The silver lining for the ever-increasing number of less-than-perfect credit buyers is that now there is a legitimate mainstream retailing market to meet the needs of the credit challenged. Today the places people with bad or no credit can go to buy used cars look very much like any other retail car outlets, in facility, personnel etc. In fact, large national multi-location used car dealers, specifically focused on the credit impaired, represent some of the best, most well run, customer-friendly retailers in the car business. Dealer chains such as DriveTime have sprung up and are growing by leaps and bounds; at last count DriveTime had something like 85 retail outlets around the nation, and are looking to be at 100 within a short time. Most telling, in a trade newspaper recently (Used Car News, December 5, 2005), I read that DriveTime specifically looks to avoid setting up locations anywhere near “the typical buy-here, pay-here part of town, co-located with pawn shops and check cashing centers” but look to be in the mainstream, near McDonalds and Walmart. So not only are these establishments now in the mainstream of car retailers, they may actually surpass the norm in service and customer care, when you consider the professionalism of the folks at DriveTime, Carmart, JD Byrider, and other large car dealers who focus on serving the credit challenged, and the fact that they operate under corporate directives that each of their retail outlets hold to a strict standard of operations, service criteria and consumer satisfaction metrics. More to the point, they all seem to be growing by leaps and bounds, which means, I’m afraid, that general consumer credit quality is growing lower every year. Now, add to that general trend the fact that due to pressure from federal regulators, credit card grantors have just doubled minimum monthly payments on credit card balances from two percent to four percent, and that Bank of America has anticipated the affect of this and has set aside an extra $130 million to cover projected losses from defaulting cardholders (more facts from the latest edition of World of Special Finance), and you can anticipate no general reversal of this expanding sector any time soon.
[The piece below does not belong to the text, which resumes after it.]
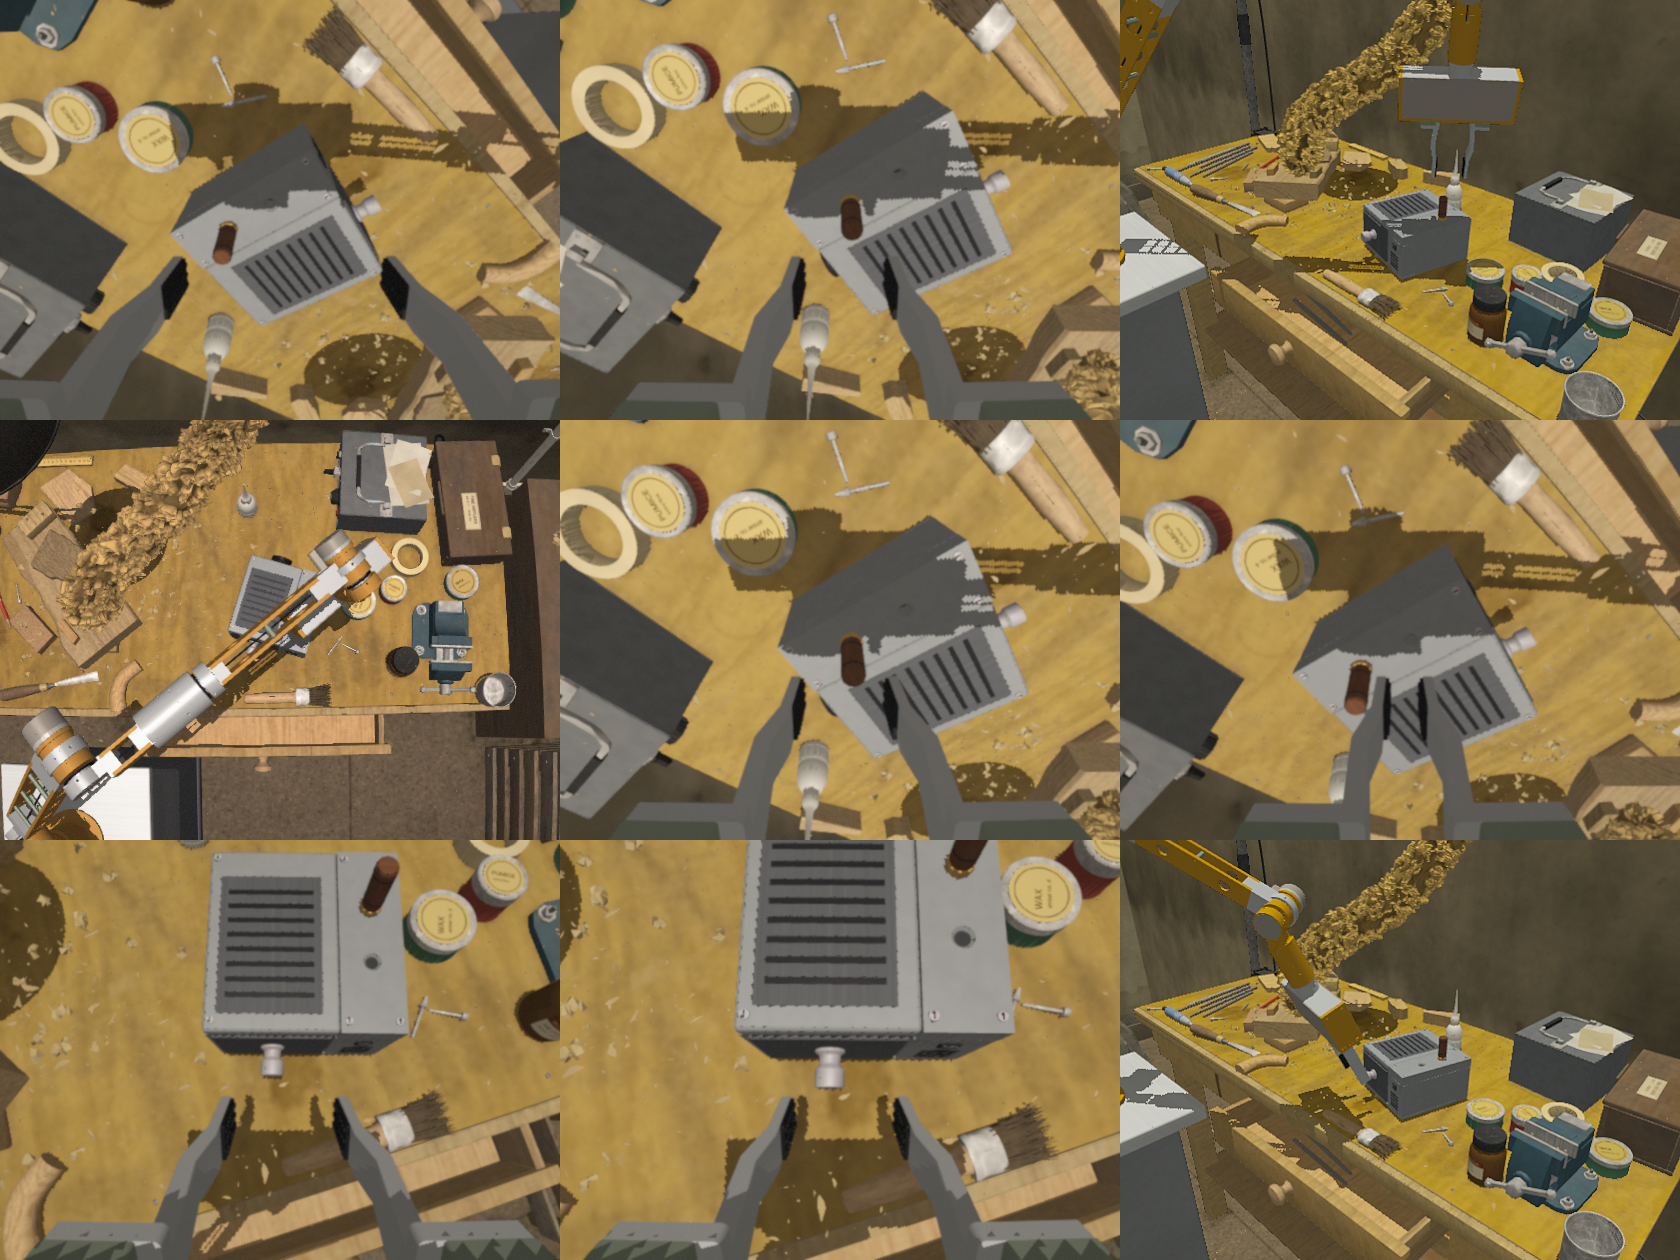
Incidentally, even the prime credit car buyer, in general, opts for longer and longer finance terms now as compared to even a few years ago. I don’t think of myself as that “long in the tooth” but when I started in the retail end of the business, 24 to 36 month credit finance terms were the norm, and I’m not sure any automotive finance place I dealt with went beyond 48 months……by the time I left the dealer business, 60 months was not uncommon…now I hear, to compete, 72-month new vehicle financing is available…tell me what conclusions that leads one to…it isn’t just the sub-prime folks who are having to stretch these days.

So while maybe the slogan of Credit Acceptance Corporation, a company in the business of helping car dealers finance previously “unfinanceable” vehicle buyers, “we change lives” might seem a little over reaching, certainly the proliferation and general upgrading of those car dealers around the nation, large and small, satisfying the transportation needs of everyone regardless of credit rating, is a good and welcome development.